Só a saúde, pelas entranhas do corpo, o obrigou a parar. Tinha 66 anos, os médicos convenceram-no. De outra forma nada o afastava das ondas: nos EUA continental, nem sequer chegou ao estado do Utah; pelo ar, só viajou ao Havai, correndo para o mar mal aterrou. Incontáveis dias houve em que esteve sozinho na água, a “ver focas e leões marinhos”, lembrou ao “The New York Times”, com as vagas só para ele. Admitia pensar em “todas as coisas que ia falhar na vida”, mas cedo o prazer o reconquistava: “A única coisa que tive foi ter as ondas só para mim, a minha Disneyland.”

Se o ponto fosse os recordes, Dale Webster poderia ter descansado um dia ou outro, sem necessitar de ir aos 14,641 com os quais fixou o recorde do Guinness. A anterior marca estava nos 5.280 dias. Em parte, era uma questão de honra, à qual se rendia nas sessões que ninguém o viu completar. “Podia apanhar uma só onda e ninguém saberia. Mas tinha de ter honra. Não queria ser um mentiroso para ser admirado. Sempre quis fazer o que disse que faria”, explanou à “Surfer”, dizendo mais do que muita gente se pode gabar de dizer. 

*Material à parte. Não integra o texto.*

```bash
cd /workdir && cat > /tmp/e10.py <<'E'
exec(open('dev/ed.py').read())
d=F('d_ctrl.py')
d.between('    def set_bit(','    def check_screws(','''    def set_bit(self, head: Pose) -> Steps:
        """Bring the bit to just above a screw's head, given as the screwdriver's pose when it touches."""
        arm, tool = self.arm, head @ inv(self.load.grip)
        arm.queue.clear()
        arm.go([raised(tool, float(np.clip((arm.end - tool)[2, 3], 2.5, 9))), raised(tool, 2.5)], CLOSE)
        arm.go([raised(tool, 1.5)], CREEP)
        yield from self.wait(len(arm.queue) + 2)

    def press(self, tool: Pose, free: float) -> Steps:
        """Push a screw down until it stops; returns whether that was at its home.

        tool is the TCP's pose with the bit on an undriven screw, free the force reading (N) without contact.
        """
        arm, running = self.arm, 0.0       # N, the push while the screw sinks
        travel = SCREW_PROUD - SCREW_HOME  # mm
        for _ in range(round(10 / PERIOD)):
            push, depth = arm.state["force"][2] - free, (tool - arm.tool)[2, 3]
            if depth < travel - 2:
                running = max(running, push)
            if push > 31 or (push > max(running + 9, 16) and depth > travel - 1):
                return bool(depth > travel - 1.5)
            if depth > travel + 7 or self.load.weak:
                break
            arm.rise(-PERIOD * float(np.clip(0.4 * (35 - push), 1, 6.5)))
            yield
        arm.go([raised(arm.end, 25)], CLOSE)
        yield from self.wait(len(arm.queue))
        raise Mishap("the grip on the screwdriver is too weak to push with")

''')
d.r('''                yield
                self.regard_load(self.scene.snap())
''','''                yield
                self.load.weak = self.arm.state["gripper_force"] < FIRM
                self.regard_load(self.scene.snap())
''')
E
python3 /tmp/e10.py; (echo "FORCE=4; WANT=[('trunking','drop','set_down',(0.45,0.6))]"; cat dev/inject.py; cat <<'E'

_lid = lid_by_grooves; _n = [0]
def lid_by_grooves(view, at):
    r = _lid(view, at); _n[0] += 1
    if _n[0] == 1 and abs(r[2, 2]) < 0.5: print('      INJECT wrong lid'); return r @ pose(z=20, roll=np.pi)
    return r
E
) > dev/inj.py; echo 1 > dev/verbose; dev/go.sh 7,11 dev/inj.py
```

Simples até ao fim, foi um singular prazer que o agarrou ao surf, desapegado de ir atrás das melhores ondas, nos melhores lugares, sob as melhores condições. “Quando vais à praia, tens que surfar as ondas que aparecem. Podes não apanhar tubos”, descreveria, mas “o ato de vestir o fato, ir para lá para fora e simplesmente estar na água é maravilhoso”. Morreu esta semana, aos 77 anos, segundo a “Surfer” e vários sites da especialidade. Com certeza teria surfado há pouco tempo.